Panamá amenaza con quedarse la fianza con que España avaló a Sacyr

Panamá prepara ya un plan B para terminar la ampliación del canal, que implica contratar a otro constructor y quedarse con la fianza avalada por el Estado español. La Autoridad del Canal de Panamá (ACP) amenaza con activar ya el mecanismo que le permite embolsarse los 150 mirrones de euros cubiertos por la empresa pública española CESCE, por si Sacyr no cumplía.

El administrador de la ACP, Jorge Quijano, ha convocado para el próximo lunes a la compañía internacional aseguradora Zurich para analizar, entre otras fórmulas, la ejecución de las fianzas y utilizar ese dinero para pagar a un nuevo constructor que concluya la ampliación del Canal de Panamá.

Zurich es la aseguradora que formalmente emite las fianzas, pero los responsables de aportarlas son Cesce y sus compañías homólogas en Italia y Bélgica, puesto que las constructoras de esos países, Impregilo y Jan de Nul, acompañaron a Sacyr en el consorcio que consiguió la adjudicación del magno proyecto en 2009.

Según el informe del Tribunal de Cuentas, a Cesce le corresponde 150 millones de euros en caso de que el consorcio no culmine el trabajo previsto. Y eso es posible. «Si no aceptan nuestras propuestas, Panamá no tendrá nuevo canal», amenazó el pasado miércoles el grupo italiano.

Quijano, rechaza la petición italiana de pagar 1.000 millones de dólares (735 millones de euros) adicionales a los presupuestados, quiere activar ya el mecanismo de defensa. La ministra de Fomento, Ana PAstor, declaro el pasado Jueves que el estado, no aportará fondos públicos, pero el citado informe del Tribunal de Cuentas no lo zanja y considera que la actuación de Cesce fue irregular, porque asumió la fianza sin cumplir las condiciones «obligatorias». Teóricamente y en un procedimiento inusual, según el Tribunal, Cesce tiene firmado un documento con Sacyr en el que la constructora se compromete a devolver al grupo público posteriormente el dinero de la indemnización. Pero el órgano fiscalizador señaló en su informe que «aún no se puede determinar la trascendencia económica para el Estado» y aconsejó a la aseguradora pública analizar «la situación económico financiera» de las empresas antes de garantizarles fianzas.

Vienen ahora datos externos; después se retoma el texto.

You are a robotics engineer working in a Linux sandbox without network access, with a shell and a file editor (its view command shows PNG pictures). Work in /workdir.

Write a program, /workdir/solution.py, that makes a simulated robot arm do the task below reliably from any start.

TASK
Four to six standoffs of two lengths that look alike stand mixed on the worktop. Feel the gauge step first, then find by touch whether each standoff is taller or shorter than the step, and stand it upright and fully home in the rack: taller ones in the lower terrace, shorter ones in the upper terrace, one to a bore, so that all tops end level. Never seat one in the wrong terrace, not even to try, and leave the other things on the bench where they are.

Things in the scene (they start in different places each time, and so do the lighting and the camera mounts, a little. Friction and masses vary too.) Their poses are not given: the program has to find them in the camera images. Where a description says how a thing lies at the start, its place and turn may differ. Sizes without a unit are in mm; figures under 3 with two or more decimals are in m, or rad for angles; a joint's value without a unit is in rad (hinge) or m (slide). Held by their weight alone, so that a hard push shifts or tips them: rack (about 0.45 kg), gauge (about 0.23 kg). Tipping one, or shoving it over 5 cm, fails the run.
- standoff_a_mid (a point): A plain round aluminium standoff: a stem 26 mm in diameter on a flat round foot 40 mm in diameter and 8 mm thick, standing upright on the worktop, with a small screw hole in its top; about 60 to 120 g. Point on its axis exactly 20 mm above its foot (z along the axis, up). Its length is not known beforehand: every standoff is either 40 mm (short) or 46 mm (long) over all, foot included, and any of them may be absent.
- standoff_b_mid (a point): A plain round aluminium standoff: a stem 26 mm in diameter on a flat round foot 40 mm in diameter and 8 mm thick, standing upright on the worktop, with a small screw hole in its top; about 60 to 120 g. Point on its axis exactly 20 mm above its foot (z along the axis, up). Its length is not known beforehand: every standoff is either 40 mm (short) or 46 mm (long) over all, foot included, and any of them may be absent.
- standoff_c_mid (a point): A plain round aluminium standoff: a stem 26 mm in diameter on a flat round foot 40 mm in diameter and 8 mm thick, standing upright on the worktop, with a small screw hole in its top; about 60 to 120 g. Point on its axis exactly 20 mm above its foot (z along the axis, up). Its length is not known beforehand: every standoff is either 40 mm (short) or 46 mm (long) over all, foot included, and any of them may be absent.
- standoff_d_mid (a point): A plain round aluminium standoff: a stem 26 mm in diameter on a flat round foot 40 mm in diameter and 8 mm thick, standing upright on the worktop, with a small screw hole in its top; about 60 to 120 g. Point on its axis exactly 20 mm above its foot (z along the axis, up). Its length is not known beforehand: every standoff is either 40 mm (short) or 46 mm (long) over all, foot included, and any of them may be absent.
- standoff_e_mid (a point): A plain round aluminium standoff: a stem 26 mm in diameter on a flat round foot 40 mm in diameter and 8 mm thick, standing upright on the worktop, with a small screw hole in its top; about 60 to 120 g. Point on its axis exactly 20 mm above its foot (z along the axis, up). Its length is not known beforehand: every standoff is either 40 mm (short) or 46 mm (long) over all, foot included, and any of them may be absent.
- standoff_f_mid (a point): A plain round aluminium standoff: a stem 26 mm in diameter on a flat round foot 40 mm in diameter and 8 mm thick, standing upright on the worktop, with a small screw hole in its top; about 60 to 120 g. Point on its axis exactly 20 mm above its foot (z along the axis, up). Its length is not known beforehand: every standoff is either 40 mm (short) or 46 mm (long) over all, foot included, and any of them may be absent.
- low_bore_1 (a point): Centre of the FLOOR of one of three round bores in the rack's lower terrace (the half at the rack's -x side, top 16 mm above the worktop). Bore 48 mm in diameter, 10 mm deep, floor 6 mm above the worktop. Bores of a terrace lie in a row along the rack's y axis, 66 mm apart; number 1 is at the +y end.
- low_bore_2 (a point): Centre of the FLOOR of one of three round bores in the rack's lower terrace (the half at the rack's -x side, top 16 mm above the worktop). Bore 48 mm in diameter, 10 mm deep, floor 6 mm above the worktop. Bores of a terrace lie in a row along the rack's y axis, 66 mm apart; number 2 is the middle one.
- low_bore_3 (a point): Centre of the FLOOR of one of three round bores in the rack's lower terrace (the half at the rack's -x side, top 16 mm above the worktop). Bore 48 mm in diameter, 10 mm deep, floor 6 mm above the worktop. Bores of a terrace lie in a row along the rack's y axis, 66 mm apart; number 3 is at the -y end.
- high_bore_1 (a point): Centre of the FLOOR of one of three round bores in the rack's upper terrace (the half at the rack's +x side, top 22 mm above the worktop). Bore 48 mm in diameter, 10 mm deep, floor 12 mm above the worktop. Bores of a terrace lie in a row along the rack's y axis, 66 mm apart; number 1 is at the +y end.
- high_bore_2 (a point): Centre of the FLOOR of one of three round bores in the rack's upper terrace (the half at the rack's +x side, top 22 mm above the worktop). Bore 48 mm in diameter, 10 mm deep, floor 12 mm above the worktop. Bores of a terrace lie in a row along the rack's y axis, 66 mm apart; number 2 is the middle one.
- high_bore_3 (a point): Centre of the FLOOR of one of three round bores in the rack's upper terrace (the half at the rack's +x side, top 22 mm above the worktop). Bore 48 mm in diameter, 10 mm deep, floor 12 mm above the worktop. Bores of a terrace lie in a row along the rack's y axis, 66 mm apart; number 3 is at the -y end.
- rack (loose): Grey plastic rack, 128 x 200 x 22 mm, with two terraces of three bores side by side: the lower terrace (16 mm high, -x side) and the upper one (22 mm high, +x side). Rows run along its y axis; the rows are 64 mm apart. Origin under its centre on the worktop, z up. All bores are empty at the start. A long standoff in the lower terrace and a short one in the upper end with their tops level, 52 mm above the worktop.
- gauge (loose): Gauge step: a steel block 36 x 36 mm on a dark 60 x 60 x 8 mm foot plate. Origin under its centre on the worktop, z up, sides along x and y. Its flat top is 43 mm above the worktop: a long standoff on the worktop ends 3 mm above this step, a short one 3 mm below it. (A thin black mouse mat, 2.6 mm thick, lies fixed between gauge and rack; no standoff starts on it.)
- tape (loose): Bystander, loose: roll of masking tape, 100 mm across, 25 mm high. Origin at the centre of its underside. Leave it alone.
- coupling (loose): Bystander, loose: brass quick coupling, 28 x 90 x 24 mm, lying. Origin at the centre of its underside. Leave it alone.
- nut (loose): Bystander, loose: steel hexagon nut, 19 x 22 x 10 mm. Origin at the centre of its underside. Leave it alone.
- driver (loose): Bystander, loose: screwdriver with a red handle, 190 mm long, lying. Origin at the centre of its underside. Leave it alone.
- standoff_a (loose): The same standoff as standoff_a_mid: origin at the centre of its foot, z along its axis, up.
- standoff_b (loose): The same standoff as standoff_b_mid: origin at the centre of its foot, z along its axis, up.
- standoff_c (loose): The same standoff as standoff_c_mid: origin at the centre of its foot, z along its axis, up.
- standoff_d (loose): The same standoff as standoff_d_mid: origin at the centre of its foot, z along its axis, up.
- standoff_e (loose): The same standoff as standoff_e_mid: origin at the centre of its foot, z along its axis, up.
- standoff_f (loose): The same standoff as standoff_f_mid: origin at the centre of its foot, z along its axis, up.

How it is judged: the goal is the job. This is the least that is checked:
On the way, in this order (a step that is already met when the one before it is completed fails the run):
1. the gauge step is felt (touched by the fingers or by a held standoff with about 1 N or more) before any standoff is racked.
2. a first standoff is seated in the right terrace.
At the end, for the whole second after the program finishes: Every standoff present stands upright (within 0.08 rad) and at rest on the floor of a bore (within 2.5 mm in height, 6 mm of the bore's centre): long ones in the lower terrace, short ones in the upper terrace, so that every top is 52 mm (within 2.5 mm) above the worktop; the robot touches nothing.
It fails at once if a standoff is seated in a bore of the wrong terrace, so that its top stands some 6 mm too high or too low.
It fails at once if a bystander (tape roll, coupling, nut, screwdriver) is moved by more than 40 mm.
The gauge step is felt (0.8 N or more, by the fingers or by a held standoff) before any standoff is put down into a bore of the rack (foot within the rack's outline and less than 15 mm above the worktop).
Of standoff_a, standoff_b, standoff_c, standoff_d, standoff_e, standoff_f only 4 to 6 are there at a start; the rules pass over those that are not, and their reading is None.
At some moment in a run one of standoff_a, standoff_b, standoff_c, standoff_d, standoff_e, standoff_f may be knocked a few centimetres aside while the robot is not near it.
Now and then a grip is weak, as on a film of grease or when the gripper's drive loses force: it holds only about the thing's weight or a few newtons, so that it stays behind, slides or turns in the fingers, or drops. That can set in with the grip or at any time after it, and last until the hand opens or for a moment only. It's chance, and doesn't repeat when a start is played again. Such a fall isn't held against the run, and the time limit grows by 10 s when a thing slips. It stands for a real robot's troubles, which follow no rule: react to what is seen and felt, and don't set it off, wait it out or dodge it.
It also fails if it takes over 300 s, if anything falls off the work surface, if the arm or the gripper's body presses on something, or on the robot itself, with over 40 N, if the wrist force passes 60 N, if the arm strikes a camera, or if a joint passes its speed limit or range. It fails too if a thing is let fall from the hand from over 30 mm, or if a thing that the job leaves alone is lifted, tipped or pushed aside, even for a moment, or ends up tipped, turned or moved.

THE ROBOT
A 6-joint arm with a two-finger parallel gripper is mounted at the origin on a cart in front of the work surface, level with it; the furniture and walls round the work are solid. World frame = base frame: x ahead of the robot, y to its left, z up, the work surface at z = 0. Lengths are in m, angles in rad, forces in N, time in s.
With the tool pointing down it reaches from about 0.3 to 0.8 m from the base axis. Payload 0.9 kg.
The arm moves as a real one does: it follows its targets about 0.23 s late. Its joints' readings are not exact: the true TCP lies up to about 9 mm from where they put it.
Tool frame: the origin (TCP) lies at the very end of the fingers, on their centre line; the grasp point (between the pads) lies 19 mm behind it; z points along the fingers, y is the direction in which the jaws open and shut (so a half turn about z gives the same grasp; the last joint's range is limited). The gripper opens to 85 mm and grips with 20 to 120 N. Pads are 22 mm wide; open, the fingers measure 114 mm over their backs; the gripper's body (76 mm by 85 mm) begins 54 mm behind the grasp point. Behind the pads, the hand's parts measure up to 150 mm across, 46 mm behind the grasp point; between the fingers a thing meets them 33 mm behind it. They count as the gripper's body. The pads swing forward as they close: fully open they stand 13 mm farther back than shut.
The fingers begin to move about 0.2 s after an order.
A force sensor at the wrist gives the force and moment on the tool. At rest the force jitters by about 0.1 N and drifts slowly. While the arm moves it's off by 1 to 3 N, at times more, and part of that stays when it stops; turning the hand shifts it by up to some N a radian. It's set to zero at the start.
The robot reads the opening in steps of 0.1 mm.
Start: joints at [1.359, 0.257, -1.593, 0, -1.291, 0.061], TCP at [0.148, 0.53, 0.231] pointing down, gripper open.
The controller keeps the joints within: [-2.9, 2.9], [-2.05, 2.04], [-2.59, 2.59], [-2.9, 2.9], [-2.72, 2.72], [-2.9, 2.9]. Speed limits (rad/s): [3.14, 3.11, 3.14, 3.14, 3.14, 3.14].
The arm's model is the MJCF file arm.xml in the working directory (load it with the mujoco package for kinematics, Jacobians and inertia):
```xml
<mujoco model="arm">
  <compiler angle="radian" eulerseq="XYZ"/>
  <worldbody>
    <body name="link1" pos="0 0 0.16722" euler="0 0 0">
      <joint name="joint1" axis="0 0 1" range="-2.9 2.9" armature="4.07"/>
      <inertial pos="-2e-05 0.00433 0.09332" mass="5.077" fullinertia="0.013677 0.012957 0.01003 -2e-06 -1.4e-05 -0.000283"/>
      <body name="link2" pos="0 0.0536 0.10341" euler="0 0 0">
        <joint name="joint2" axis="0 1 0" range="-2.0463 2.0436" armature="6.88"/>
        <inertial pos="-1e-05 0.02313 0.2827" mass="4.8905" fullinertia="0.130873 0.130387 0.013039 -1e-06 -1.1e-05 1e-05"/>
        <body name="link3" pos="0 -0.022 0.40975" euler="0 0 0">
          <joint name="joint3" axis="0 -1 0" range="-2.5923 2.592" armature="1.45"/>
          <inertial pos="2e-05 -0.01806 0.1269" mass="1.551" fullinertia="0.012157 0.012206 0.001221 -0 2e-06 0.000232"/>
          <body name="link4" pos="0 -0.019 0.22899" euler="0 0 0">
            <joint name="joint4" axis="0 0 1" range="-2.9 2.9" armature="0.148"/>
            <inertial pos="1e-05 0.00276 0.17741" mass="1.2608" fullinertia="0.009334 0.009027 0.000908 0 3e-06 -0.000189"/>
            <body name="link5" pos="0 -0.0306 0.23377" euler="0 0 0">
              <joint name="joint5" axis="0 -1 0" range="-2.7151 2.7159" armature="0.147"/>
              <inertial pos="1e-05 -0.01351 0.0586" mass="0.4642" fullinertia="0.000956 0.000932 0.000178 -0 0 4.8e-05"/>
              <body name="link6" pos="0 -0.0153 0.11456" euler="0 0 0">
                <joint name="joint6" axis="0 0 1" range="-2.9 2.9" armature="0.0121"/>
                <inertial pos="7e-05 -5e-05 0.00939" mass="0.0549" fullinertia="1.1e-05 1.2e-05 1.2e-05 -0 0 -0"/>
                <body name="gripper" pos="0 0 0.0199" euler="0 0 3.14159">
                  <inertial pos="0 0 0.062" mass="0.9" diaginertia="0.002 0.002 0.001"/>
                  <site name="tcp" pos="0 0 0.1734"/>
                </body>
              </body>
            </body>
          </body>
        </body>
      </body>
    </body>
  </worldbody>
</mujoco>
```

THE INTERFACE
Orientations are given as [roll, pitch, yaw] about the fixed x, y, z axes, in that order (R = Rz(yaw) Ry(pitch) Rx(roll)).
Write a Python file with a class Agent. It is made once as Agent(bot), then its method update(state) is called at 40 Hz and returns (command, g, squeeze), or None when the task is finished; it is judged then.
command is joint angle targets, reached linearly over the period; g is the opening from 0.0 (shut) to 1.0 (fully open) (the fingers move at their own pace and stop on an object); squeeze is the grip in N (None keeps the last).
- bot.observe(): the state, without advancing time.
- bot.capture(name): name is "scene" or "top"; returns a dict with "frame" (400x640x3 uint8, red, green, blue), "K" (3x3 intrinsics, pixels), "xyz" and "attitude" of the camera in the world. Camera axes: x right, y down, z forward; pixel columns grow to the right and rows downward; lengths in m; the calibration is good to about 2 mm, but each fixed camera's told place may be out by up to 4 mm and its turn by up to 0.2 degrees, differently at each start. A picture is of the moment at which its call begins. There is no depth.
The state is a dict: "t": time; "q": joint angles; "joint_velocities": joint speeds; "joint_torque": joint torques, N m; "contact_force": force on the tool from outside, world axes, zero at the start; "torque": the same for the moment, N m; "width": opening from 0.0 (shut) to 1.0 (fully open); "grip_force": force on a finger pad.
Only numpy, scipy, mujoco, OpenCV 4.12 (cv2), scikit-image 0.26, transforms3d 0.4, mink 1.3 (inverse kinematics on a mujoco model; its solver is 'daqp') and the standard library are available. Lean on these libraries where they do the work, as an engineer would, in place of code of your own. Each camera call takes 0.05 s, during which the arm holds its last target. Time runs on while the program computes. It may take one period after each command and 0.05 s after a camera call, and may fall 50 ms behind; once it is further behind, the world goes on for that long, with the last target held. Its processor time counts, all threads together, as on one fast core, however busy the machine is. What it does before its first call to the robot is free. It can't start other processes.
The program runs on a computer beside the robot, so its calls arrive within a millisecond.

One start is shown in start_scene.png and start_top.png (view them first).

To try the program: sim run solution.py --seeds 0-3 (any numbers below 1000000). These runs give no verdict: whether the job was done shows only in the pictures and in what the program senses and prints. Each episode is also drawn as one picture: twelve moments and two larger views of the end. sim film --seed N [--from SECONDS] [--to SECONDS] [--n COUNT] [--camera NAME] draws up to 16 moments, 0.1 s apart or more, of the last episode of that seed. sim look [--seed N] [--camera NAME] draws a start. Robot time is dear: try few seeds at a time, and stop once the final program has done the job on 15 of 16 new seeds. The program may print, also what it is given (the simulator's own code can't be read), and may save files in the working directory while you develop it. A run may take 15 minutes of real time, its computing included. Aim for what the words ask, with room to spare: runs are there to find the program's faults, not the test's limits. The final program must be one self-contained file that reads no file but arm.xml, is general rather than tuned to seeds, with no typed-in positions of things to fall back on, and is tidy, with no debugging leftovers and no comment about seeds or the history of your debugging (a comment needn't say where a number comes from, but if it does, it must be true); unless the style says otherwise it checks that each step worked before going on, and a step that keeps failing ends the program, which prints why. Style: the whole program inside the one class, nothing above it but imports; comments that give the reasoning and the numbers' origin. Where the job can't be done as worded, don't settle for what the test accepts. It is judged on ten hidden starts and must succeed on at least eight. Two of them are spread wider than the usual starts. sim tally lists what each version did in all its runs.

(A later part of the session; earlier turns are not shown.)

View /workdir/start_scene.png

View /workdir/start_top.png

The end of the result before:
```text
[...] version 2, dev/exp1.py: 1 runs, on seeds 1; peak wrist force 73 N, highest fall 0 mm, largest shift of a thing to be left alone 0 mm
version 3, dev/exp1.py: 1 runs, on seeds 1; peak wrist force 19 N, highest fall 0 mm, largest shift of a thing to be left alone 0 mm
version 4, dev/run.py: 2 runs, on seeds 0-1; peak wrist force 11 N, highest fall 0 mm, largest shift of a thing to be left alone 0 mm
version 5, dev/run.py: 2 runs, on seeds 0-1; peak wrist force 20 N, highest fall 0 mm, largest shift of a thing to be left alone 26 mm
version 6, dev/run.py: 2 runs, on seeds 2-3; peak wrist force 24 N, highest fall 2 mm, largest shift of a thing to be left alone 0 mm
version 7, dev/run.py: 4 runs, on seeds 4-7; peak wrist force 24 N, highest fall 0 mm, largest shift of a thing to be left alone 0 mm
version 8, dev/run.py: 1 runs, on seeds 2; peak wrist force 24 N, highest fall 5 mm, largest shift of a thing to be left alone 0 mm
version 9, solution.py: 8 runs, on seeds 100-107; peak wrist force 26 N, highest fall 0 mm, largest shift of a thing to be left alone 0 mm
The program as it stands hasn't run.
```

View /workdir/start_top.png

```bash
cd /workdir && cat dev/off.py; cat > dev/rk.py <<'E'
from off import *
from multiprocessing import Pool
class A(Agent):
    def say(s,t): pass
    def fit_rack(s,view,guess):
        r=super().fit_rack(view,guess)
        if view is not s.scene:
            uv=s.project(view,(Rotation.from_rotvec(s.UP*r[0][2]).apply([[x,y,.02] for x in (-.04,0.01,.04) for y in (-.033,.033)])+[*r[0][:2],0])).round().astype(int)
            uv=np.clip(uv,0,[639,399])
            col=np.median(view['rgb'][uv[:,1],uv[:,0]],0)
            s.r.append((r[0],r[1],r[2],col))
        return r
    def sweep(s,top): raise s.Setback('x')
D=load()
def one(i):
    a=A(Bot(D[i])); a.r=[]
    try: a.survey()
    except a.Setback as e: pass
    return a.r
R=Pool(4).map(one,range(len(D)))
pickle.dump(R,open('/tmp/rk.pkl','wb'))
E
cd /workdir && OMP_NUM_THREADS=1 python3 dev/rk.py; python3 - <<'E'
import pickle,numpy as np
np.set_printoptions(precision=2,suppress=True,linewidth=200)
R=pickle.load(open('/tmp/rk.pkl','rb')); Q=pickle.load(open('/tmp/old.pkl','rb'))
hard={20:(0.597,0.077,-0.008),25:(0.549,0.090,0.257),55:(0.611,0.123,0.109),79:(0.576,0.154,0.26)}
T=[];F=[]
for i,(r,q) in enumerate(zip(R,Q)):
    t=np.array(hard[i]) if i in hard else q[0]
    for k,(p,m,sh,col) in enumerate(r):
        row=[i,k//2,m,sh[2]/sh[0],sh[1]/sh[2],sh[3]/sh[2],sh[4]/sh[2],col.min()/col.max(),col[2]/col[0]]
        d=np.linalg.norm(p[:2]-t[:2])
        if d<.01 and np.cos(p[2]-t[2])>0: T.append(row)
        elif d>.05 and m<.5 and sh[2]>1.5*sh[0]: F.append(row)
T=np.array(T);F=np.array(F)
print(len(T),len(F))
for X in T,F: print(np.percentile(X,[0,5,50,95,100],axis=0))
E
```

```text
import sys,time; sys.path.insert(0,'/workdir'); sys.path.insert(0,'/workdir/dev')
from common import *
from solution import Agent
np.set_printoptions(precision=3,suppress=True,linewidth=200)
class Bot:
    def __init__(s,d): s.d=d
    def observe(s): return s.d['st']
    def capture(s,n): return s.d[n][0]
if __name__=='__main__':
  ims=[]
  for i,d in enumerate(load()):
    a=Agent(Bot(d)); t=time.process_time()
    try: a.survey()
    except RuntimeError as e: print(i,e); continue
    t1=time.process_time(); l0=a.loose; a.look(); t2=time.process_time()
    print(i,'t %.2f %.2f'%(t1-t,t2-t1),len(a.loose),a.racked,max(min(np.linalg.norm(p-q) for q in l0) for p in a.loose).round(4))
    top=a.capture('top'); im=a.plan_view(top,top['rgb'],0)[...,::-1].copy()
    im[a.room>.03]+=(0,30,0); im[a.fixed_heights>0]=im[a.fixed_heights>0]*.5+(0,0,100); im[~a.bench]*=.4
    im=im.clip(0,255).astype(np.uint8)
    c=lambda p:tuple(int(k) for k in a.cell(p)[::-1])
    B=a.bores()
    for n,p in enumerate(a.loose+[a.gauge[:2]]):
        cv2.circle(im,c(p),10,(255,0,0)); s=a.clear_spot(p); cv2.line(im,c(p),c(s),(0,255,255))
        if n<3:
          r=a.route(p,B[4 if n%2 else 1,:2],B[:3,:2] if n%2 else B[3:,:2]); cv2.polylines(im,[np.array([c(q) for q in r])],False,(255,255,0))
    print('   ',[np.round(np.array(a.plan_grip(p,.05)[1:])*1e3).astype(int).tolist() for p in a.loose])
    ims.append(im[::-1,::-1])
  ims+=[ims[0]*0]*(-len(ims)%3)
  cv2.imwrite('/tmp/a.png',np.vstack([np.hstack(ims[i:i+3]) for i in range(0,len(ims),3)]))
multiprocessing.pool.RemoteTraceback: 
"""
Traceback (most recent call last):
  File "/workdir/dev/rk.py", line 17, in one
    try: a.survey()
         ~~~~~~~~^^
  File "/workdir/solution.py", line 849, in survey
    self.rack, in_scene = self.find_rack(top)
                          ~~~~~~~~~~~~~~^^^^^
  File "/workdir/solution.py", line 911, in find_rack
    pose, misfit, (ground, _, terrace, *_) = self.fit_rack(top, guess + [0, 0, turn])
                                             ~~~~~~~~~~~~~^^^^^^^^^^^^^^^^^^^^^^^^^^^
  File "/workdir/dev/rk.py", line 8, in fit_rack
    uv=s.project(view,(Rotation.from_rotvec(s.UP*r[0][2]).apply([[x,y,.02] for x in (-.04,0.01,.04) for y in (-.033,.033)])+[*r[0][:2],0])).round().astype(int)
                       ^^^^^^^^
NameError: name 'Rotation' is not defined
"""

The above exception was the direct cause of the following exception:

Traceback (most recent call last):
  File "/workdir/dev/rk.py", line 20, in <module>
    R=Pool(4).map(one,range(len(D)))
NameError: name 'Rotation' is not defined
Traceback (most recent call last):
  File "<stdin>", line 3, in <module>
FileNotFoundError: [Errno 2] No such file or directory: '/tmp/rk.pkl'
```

Por su parte, fuentes del consorcio que lidera Sacyr insistieron ayer en que aún existe un cauce para el diálogo y confianza en alcanzar un acuerdo para terminar la obra sin que dé lugar a ninguna medida alternativa

Quijano, que está aprovechando la situación para jugar fuerte, recalcó ante diputados del Parlamento panameño, según Efe, que no tendrá «ningún reparo» en asumir lo que queda del proyecto con algún otro contratista si no se llega a ningún acuerdo con el consorcio actual llamado Grupo Unidos por el Canal (GUPC).

La situación actual es que el consorciosolicita hasta 1.000 millones de dolares extra y la ACP lo rechaza apenas dos días después de la mediación de la ministra de Fomento, que intentó dejar la capital panameña con el conflicto encauzado. Fuentes gubernamentales lamentaron la deriva de la situación y señalaron que Pastor «ha hecho ya todo lo que ha podido» y que aún cree en el acuerdo.

La ministra aseguró que el pacto era delimitar las reivindicaciones en el marco del contrato suscrito en la adjudicación. Sin embargo, según Quijano, las exigencias de Impregilo «están fuera del contrato».

«Las partes están condenadas a entenderse», apunta una fuente inmersa en la negociación. El propio grupo italiano pronostica un retraso espectacular en la obra si Quijano cumpliera su amenaza de optar por otro contratista.

Por día, este conflicto nos sigue dando noticia y por supuesto también tema de debate.

Condenados a entenderse? quizás, pero a este conflicto le quedan aun muchos capítulos para que por fin… todo se solucione.